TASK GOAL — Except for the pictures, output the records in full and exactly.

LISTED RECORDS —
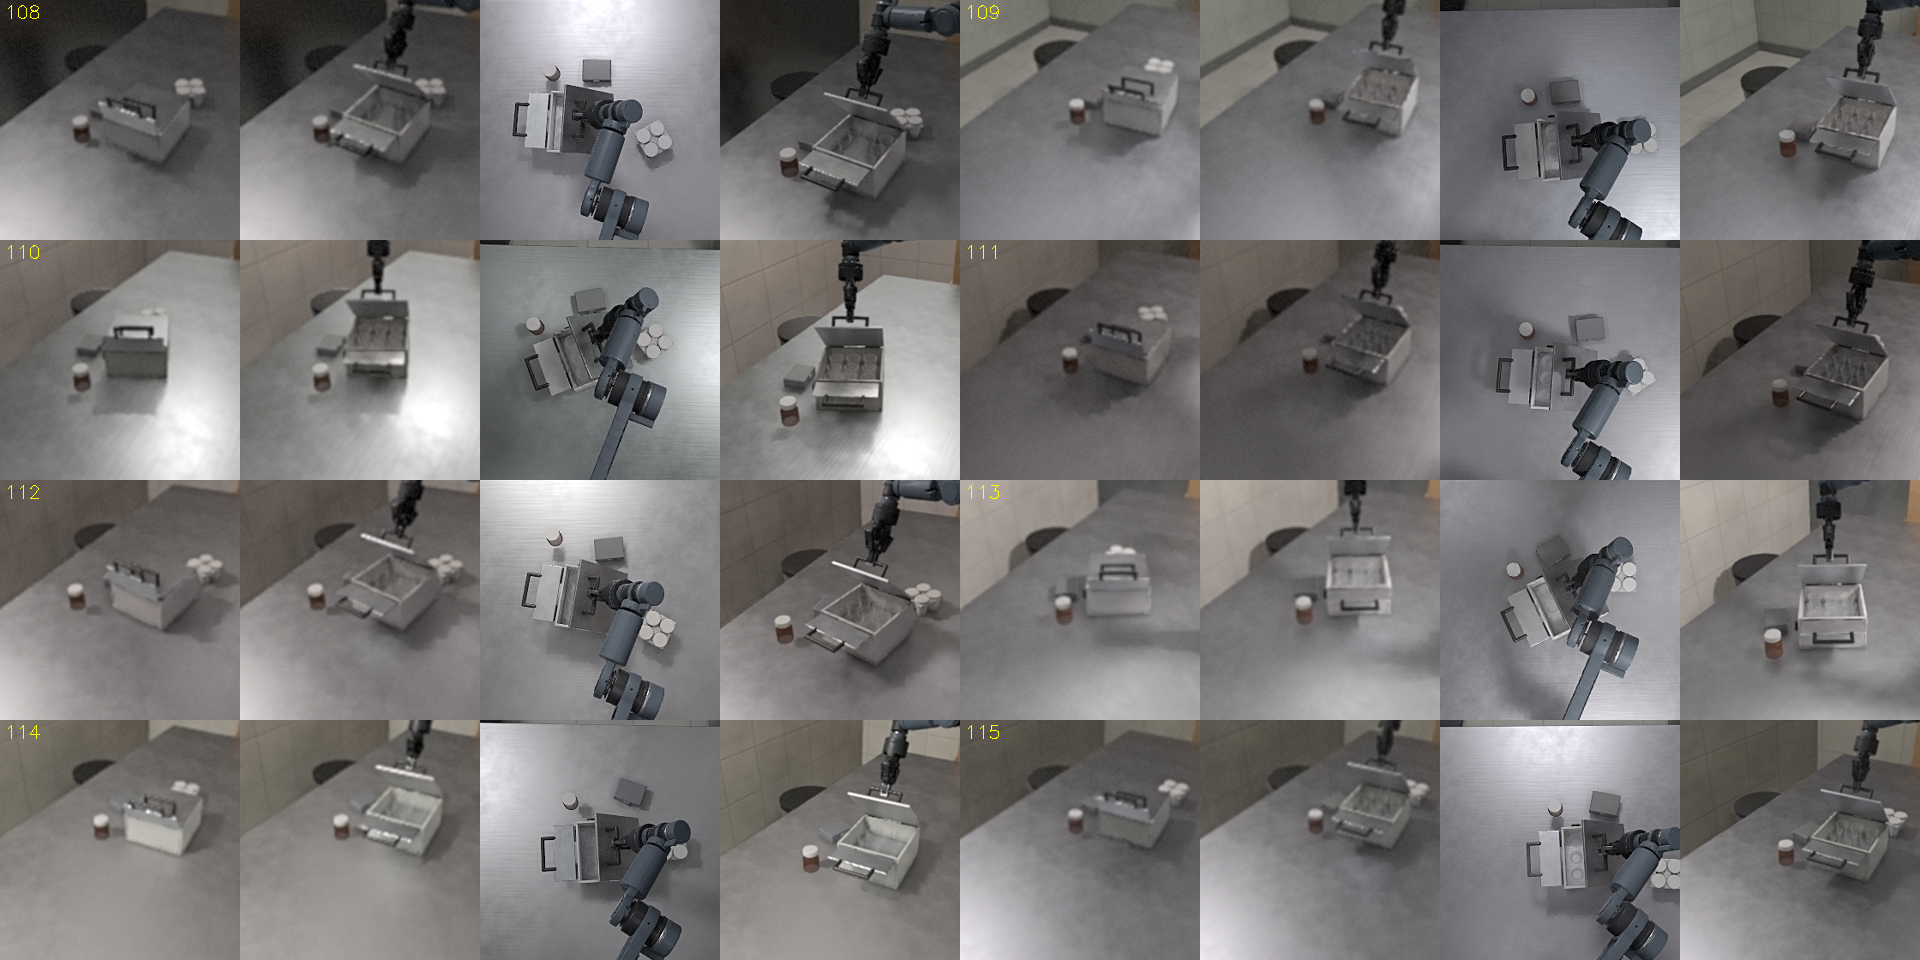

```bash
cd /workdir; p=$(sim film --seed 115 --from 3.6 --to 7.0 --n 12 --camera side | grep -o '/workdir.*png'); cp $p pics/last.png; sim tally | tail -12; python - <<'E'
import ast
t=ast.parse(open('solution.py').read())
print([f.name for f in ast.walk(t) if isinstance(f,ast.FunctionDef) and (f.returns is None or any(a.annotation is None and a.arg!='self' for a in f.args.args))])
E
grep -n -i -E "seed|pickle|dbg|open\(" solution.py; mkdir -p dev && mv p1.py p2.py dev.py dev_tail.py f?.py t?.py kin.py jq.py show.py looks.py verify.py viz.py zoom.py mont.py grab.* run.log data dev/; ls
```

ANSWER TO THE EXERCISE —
```bash
cd /workdir; p=$(sim film --seed 115 --from 3.6 --to 7.0 --n 12 --camera side | grep -o '/workdir.*png'); cp $p pics/last.png; sim tally | tail -12; python - <<'E'
import ast
t=ast.parse(open('solution.py').read())
print([f.name for f in ast.walk(t) if isinstance(f,ast.FunctionDef) and (f.returns is None or any(a.annotation is None and a.arg!='self' for a in f.args.args))])
E
grep -n -i -E "seed|pickle|dbg|open\(" solution.py; mkdir -p dev && mv p1.py p2.py dev.py dev_tail.py f?.py t?.py kin.py jq.py show.py looks.py verify.py viz.py zoom.py mont.py grab.* run.log data dev/; ls
```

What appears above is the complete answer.